[OPEN-ILS-GENERAL] ***SPAM*** RE: ***SPAM*** Serial Module - Development Direction

Marjolein Kremer mkr at iisg.nl
Thu May 27 05:49:41 EDT 2010


Hi Dan,

We took our time to read and reread your mail about the Serial Module.
Here is our first reaction, also to let you know that we are interested
in the developments of the Serial Module and that we will do our best
to participate in the discussion, though our technical knowhow is, as
yet, not so big.

The IISH  (The International Institute of Social History in Amsterdam)
has  two streams of incoming periodicals :
1.	Subscriptions. We have about 1500 subscriptions  in our present
Serial Module (Advance ILS  and migrating to Evergreen later this year),
in which we control the predictions, receiving, claiming and so on. We
would like to continue this.
2.	 Periodicals we receive in bulk parts. They arrive at the
Institute with a collection of books, archive, photos etc.  We have
around 100.000 serial records in the database. These periodicals do not
have to be linked with all the serial management data, they only need a
852 (call number) and a 866 (textual holding).
So actually, we are using and , considering the kind of periodicals we
have,  would like to keep on working in the, as you name it,  the
'conservative' way.

To answer your question : Are visible, editable MFHD records truly
necessary?
Yes, is our answer. Our library gets most of its periodicals by means of
gifts. That means that we always have to edit the (textual) holding. It
also means that with that part of our collection we ONLY need the 852
and the 866 and NOT the other 85x and 86x fields.

Marjolein Kremer



-----Original Message-----
From: open-ils-general-bounces at list.georgialibraries.org
[mailto:open-ils-general-bounces at list.georgialibraries.org] On Behalf Of
Dan Wells
Sent: zaterdag 8 mei 2010 20:12
To: OPEN-ILS-DEV at list.georgialibraries.org;
open-ils-general at list.georgialibraries.org
Subject: [OPEN-ILS-GENERAL] ***SPAM*** Serial Module - Development
Direction

Hello all,

As anyone who follows the IRC channel knows, there has been some healthy
discussion about what exactly we are trying to model with our serials
module. Opinion is starting to solidify around a certain direction, but
I wanted to invite others to please weigh in.

There are at least two distinct ways to approach the problem of serials.
I will label them as 'conservative' and 'progressive', and will attempt
to briefly characterize each approach and also list some corresponding
positives and negatives.

Conservative:
From a conservative perspective, serials management should primarily
simplify a unique set of daily tasks, that is, the receiving of journal
issues. This process can *trigger* cataloging and copy related events,
but it does not *control* them. When an issue is received, the holdings
record ideally gets updated, and circulation/copy information may or may
not be created depending on need. At that point serials module
involvement effectively *ends*. Any copies created are now managed as a
copy, and the MFHD record can be further edited by the cataloger.
Changes to the MFHD are not reflected in the serials interface, as the
serials information is now transactional history, not live data.
Similarly, changes to any created copies do not get reflected in the
serials interface; they are now simply item assets like anything else.

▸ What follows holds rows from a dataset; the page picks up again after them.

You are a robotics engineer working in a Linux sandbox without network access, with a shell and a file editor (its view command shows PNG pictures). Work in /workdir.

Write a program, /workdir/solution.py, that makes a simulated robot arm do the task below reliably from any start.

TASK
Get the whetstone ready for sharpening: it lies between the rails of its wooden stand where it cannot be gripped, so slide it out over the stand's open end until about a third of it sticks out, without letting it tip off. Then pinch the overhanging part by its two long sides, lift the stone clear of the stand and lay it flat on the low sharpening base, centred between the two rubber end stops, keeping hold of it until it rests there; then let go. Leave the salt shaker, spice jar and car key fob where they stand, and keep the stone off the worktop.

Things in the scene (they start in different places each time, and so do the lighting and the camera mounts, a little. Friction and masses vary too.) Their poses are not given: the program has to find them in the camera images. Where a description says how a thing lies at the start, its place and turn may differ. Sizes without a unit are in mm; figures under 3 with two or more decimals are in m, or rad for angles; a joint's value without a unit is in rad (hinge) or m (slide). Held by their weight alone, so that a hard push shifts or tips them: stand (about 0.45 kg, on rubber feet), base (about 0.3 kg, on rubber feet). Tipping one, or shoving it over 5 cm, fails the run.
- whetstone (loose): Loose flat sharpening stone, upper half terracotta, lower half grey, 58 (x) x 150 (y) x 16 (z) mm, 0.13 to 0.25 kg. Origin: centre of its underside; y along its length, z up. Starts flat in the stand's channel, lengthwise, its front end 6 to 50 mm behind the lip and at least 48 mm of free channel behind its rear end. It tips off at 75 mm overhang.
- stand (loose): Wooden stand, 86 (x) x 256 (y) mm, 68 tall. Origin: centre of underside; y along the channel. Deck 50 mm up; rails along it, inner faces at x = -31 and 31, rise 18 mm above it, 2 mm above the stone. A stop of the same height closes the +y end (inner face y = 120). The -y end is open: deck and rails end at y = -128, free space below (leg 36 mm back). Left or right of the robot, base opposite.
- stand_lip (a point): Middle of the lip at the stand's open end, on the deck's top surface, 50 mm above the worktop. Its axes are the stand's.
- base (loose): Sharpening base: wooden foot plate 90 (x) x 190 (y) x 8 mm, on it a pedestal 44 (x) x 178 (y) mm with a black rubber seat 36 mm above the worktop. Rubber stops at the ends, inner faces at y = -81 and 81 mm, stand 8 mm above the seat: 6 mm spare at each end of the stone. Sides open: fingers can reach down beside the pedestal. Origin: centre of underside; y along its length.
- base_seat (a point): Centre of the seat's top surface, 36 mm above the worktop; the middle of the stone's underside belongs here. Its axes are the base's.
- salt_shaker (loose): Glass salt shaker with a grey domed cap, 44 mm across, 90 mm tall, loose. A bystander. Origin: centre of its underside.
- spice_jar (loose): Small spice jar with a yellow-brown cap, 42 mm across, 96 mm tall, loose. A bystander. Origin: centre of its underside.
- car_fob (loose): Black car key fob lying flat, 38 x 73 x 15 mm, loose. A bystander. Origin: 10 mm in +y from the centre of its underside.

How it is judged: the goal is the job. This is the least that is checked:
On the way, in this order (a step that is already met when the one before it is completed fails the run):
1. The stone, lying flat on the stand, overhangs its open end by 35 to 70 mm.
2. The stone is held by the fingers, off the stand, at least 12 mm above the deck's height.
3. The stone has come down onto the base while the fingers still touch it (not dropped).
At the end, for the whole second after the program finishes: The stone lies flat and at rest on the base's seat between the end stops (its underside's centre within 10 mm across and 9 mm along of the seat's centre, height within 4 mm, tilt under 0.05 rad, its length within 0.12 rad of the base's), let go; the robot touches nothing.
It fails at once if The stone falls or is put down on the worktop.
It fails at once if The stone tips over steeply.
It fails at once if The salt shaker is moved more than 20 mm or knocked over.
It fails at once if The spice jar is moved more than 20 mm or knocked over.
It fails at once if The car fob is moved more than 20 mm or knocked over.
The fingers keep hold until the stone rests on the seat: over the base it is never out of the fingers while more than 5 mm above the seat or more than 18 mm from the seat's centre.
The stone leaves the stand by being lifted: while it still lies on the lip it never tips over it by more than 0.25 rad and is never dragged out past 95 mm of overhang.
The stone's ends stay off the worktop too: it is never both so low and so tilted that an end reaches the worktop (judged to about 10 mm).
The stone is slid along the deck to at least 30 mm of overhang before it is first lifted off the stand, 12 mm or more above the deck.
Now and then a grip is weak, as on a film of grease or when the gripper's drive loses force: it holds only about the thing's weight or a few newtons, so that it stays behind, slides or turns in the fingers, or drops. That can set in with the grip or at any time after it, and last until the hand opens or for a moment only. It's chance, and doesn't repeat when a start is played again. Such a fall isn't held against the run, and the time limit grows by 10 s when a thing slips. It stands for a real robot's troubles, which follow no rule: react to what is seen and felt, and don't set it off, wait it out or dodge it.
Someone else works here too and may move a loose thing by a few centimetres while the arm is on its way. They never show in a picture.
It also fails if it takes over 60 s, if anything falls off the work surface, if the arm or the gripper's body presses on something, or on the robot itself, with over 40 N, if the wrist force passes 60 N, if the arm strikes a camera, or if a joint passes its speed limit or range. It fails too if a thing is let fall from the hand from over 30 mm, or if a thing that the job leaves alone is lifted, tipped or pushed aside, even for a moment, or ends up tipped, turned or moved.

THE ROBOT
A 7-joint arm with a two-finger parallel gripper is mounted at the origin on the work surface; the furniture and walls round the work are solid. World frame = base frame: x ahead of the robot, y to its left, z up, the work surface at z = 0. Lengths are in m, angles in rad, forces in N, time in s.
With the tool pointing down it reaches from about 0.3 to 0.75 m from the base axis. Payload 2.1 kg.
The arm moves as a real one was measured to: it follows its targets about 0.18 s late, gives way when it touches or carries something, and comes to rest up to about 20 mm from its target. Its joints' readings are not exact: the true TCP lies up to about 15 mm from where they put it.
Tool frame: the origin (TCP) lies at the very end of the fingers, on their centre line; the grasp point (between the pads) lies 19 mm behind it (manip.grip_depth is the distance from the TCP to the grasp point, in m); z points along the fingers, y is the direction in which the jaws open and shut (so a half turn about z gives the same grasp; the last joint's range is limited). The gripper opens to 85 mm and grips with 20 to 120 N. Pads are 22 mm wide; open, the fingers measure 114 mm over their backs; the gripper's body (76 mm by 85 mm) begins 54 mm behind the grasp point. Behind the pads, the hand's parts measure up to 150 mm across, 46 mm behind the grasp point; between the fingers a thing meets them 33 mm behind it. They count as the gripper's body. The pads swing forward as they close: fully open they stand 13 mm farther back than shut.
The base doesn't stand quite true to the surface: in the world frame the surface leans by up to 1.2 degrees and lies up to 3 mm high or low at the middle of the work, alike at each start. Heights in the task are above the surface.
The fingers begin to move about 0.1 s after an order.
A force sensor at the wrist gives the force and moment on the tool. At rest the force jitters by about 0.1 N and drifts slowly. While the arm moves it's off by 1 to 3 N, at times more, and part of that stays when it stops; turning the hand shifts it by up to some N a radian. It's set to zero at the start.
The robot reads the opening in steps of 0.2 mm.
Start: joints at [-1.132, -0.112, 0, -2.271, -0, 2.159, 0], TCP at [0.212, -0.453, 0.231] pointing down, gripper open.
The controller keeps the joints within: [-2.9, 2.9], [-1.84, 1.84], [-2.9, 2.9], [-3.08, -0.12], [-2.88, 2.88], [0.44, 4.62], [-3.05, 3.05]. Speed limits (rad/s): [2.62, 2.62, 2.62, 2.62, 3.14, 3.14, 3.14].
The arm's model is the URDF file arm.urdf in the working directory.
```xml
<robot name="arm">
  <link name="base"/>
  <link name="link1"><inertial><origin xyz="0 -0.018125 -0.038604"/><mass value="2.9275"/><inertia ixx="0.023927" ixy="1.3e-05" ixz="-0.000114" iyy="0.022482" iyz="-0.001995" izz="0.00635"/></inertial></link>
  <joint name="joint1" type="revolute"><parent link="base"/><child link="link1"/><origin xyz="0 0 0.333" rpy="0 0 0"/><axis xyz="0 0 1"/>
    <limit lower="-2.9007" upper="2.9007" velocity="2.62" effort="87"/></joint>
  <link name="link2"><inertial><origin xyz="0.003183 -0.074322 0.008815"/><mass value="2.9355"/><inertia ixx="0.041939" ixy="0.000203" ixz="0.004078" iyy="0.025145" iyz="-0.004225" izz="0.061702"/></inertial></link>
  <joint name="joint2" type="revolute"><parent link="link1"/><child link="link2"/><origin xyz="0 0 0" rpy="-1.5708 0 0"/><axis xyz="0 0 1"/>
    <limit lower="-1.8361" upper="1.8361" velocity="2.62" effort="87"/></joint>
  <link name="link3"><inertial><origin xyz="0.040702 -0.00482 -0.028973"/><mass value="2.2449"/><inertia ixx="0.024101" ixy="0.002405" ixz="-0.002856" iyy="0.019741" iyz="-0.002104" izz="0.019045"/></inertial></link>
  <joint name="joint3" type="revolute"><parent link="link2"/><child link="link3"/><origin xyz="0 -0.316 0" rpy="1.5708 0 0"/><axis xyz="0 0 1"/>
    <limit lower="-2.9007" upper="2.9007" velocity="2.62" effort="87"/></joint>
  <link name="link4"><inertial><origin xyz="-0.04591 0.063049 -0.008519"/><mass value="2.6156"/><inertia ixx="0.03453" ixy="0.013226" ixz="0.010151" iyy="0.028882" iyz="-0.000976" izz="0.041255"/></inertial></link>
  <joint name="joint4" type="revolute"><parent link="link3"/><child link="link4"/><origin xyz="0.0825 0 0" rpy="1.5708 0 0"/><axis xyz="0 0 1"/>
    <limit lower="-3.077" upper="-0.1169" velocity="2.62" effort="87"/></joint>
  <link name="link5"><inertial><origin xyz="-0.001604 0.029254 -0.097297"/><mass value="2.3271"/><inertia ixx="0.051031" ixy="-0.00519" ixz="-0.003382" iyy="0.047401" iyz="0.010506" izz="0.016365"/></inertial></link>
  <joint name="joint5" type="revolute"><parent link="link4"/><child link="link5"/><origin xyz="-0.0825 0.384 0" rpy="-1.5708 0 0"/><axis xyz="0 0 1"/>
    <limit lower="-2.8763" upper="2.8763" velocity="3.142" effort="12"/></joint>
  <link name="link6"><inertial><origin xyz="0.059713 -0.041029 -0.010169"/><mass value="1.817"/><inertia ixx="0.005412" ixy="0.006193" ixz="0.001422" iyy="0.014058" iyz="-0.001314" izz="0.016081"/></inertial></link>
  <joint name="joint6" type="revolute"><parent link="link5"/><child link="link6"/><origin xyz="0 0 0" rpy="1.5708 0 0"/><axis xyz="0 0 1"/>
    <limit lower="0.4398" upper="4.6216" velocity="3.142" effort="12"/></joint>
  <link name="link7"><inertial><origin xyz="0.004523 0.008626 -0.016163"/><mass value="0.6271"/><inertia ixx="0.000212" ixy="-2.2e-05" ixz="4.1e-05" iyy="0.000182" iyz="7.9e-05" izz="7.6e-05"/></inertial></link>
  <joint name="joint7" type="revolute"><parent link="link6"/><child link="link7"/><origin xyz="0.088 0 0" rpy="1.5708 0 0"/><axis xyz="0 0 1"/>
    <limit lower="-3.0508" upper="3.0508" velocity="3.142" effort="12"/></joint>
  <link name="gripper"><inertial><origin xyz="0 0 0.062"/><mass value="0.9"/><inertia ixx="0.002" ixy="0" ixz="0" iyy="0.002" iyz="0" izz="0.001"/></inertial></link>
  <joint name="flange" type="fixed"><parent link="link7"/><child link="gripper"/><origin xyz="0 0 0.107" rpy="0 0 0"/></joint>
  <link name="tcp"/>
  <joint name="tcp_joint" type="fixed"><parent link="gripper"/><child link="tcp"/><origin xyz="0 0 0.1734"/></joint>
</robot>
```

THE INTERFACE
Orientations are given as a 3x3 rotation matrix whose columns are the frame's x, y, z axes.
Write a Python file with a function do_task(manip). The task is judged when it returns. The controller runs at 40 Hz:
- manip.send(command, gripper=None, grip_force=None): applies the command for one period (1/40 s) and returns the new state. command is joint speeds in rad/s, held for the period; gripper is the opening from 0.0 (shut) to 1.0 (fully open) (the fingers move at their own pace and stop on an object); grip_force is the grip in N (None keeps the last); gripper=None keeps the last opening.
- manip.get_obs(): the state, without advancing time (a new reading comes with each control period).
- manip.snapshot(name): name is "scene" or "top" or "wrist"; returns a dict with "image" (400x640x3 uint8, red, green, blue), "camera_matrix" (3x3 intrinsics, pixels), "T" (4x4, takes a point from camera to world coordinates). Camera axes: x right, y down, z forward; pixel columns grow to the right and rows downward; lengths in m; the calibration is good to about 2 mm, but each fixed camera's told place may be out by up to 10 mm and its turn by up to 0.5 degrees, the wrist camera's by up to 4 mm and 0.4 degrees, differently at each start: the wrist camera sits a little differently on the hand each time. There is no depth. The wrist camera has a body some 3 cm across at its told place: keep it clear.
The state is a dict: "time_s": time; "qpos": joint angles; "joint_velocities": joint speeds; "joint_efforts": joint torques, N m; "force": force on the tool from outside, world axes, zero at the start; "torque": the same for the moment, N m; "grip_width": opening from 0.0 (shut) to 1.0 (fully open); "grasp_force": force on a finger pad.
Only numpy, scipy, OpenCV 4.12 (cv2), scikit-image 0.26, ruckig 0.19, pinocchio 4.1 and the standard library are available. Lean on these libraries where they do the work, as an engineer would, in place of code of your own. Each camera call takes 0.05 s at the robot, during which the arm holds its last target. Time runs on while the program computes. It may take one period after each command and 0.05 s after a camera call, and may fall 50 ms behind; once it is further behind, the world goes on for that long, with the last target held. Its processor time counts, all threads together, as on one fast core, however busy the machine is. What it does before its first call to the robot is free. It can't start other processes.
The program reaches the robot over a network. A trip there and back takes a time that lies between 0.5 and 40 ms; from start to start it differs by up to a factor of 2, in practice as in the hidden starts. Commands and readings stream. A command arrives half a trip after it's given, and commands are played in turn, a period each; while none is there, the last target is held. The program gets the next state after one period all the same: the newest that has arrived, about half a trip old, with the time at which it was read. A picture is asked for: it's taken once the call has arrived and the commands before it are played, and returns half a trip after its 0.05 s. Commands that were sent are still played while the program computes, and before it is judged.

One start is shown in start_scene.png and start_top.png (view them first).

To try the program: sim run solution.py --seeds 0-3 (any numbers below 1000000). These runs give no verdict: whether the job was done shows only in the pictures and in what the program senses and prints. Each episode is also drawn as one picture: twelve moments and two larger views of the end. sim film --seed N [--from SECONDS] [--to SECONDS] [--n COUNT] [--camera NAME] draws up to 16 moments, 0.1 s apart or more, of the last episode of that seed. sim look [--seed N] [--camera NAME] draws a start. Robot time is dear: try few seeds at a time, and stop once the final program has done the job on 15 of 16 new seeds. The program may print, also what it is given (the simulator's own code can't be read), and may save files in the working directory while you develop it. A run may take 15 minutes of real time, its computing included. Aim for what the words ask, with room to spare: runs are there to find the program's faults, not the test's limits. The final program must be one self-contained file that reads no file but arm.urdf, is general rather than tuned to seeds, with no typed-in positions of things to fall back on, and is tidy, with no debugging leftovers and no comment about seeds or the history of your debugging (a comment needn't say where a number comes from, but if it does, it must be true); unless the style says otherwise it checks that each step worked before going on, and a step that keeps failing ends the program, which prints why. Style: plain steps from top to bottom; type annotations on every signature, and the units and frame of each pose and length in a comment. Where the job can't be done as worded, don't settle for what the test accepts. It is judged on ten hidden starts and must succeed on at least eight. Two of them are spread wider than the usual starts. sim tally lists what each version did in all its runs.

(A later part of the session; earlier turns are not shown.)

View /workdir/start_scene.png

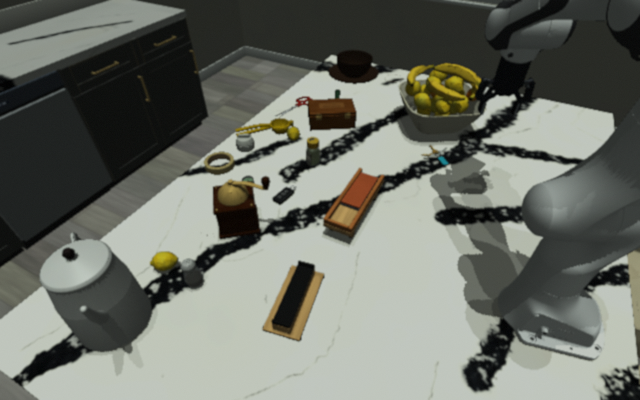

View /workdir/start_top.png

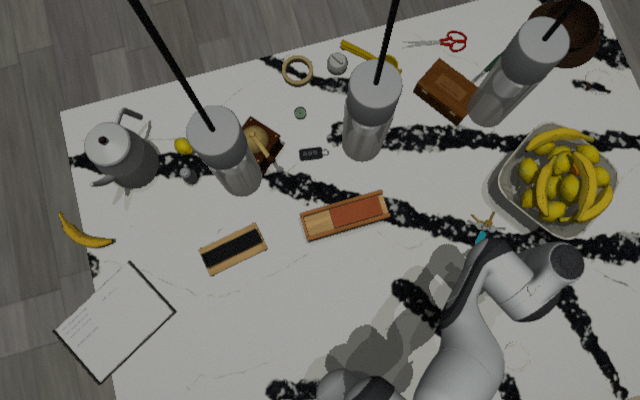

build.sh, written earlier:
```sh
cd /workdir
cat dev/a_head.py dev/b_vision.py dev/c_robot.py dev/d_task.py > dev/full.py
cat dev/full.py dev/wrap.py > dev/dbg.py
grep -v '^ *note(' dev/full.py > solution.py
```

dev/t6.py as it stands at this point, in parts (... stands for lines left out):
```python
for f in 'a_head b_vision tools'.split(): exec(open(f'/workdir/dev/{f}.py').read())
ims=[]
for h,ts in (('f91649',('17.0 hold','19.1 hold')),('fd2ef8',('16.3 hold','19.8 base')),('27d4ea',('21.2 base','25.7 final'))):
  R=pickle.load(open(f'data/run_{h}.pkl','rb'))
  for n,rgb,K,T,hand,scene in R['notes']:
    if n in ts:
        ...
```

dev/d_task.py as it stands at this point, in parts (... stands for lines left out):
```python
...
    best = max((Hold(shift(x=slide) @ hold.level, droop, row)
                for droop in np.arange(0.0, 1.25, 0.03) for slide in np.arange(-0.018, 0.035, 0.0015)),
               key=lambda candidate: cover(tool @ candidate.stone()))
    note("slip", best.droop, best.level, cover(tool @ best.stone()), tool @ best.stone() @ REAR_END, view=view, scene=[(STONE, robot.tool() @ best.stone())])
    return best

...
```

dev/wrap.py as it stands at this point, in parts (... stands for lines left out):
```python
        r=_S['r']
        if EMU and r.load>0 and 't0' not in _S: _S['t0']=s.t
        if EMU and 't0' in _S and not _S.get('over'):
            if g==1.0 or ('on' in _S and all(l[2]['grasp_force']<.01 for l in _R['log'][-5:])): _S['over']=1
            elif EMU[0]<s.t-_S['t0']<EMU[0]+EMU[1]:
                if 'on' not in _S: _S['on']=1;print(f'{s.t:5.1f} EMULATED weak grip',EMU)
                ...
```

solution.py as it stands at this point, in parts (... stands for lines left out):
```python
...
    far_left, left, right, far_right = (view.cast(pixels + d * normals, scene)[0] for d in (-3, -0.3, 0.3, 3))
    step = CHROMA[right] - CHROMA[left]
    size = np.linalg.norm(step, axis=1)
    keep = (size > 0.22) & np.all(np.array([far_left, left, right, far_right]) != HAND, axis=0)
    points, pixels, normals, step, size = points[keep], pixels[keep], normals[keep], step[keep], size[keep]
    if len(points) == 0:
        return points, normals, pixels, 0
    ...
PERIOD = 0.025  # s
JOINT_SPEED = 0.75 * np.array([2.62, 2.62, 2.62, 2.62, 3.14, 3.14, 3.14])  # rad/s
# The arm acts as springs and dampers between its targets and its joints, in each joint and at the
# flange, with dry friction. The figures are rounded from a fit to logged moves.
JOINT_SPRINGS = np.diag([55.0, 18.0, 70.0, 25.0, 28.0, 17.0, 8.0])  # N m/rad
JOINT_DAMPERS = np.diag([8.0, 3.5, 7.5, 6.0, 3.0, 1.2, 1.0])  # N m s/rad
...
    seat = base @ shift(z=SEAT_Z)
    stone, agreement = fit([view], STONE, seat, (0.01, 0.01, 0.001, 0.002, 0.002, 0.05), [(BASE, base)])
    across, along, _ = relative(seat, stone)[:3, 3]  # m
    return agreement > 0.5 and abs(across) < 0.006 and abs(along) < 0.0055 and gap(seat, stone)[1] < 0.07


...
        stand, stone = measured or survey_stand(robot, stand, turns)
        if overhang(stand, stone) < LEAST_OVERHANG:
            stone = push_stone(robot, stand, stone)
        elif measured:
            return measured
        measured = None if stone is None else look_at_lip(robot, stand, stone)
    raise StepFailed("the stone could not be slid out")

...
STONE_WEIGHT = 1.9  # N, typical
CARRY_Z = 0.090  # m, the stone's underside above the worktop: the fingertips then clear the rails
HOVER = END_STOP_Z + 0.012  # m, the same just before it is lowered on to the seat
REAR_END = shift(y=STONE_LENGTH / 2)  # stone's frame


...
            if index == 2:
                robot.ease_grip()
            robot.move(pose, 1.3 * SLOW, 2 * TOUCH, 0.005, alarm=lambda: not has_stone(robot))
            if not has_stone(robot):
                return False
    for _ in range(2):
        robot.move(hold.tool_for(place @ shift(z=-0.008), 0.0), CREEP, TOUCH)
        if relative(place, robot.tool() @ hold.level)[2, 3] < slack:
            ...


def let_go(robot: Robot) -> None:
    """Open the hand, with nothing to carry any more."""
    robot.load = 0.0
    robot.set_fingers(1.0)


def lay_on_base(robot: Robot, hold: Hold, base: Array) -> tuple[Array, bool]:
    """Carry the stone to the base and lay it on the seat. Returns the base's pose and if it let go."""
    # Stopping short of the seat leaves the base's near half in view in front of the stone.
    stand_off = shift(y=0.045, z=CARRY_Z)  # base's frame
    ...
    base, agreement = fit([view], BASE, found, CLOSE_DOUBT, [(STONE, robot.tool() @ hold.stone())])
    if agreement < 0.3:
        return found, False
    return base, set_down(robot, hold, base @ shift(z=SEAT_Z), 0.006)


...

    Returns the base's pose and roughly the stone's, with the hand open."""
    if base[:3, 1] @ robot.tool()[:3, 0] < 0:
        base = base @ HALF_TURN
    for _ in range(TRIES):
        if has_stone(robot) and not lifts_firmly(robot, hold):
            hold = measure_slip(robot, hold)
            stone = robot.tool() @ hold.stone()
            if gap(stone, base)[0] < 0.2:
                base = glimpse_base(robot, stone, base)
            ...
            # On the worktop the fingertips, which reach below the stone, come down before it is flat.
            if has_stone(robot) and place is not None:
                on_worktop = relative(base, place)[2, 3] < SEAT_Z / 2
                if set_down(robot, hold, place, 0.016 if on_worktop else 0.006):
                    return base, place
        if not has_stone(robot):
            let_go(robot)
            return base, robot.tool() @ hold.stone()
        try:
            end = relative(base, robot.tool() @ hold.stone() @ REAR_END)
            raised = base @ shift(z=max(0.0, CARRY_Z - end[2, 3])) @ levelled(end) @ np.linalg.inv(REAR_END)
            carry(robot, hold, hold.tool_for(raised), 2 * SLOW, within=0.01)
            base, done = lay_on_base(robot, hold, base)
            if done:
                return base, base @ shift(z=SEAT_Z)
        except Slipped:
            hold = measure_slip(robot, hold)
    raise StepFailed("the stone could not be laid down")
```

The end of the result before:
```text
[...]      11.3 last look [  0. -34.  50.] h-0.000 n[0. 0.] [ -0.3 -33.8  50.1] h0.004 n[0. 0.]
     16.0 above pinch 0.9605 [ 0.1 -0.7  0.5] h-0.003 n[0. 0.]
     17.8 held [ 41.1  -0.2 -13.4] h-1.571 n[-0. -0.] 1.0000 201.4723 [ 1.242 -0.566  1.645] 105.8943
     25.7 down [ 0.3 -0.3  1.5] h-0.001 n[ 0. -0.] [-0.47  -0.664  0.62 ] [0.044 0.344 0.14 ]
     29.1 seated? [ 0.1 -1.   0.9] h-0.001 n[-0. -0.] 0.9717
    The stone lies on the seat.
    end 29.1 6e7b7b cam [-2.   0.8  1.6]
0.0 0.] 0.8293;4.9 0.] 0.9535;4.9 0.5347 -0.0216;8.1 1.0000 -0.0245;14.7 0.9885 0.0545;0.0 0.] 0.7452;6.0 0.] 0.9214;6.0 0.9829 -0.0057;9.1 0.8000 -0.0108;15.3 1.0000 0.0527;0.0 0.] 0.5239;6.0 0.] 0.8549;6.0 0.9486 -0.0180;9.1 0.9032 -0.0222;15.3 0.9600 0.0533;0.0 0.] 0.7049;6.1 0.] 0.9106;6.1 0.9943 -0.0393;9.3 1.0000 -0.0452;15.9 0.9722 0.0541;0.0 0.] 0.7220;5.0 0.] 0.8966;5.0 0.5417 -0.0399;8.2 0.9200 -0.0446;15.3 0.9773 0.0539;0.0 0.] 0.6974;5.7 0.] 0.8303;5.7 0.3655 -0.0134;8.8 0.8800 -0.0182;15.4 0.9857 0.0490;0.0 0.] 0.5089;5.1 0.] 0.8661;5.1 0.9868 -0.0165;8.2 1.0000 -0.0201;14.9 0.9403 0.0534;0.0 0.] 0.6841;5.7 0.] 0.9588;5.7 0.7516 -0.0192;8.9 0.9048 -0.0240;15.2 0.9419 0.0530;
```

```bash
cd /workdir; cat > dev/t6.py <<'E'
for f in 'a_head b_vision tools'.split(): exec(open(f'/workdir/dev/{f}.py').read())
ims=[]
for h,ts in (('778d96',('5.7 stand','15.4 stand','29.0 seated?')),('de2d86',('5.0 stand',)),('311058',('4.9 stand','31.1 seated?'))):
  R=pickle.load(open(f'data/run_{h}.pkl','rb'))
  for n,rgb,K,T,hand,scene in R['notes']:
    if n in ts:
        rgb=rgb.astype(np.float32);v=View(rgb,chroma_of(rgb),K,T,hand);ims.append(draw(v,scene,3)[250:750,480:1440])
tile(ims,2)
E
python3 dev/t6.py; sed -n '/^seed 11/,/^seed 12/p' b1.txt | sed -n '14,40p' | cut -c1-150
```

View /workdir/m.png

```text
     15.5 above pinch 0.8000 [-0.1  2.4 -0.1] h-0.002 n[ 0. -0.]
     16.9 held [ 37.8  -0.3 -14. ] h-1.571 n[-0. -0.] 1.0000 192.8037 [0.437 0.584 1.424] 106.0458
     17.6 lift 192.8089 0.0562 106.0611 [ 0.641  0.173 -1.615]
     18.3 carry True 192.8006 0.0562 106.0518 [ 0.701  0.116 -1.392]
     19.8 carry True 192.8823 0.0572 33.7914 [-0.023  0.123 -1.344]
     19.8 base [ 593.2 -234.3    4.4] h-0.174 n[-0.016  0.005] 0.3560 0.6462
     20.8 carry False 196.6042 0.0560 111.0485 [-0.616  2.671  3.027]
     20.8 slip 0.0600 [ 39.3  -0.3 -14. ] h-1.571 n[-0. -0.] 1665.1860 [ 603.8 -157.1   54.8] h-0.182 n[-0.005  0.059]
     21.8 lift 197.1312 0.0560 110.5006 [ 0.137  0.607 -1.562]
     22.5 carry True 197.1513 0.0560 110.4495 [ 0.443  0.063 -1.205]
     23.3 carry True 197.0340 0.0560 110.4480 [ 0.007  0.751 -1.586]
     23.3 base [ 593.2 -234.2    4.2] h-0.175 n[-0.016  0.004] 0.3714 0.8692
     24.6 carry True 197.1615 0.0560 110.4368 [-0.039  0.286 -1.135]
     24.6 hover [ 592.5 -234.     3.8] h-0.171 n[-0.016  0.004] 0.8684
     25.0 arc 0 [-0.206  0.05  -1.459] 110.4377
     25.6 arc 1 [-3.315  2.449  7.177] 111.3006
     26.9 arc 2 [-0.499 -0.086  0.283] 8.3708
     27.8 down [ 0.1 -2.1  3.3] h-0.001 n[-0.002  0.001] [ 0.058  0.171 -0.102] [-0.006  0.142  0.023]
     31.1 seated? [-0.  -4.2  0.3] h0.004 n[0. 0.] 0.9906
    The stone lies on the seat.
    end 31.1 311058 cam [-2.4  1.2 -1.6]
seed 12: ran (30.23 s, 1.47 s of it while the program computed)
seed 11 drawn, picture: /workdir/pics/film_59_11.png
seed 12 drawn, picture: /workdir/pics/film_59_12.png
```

Pros: simpler integration of current holdings information, easier
separation of responsibilities, more likely to support unusual
situations by allowing for 'manual' changes to the holding records and
items, libraries can start manually and seamlessly add automation later,
development can happen incrementally
Cons: serial issue 'lifetime' not tracked comprehensively, partial
automation mixed with manual changes will not be 100% coherent


Progressive:
A progressive approach says that serial issues should be tracked
end-to-end (from prediction, to live item, to possible discard) in one
interface. Holdings are computed based on current database entries only,
directly reflecting the state of the system (manual editing of 85x/86x
MFHD pairs will no longer be permitted). Physical issues rather than
workflow events are treated as primary, and are dealt with at a 1-to-1
level.

Pros: data is kept consistent (events, items, and holdings information
are directly linked), management practices will be more predictable
across different institutions
Cons: Limited ability to work around system limitations (and therefore a
greater need for comprehensive development), migration of current
holdings data will be somewhat more intensive, limited options for
piecemeal implementation, possible alienation of MFHD adherents


Recent serials development has been primarily conservative, but that
seems likely to change very soon. We are not making these decisions
lightly, as we will certainly take some short-term losses. What we hope
for will be long-term gain, as it will be simpler to add flexibility to
a base of consistency rather than the other way around. Whether we can
ever add enough flexibility to our rigid base to make a truly
comprehensive system is the unknown risk we will be taking.

Please let us know if you have any perspective to add. Are visible,
editable MFHD records truly necessary, or should holding statements
directly reflect the underlying data? Should serial assets be directly
or loosely tied to the serial management data? Are there any major
considerations we are simply missing entirely?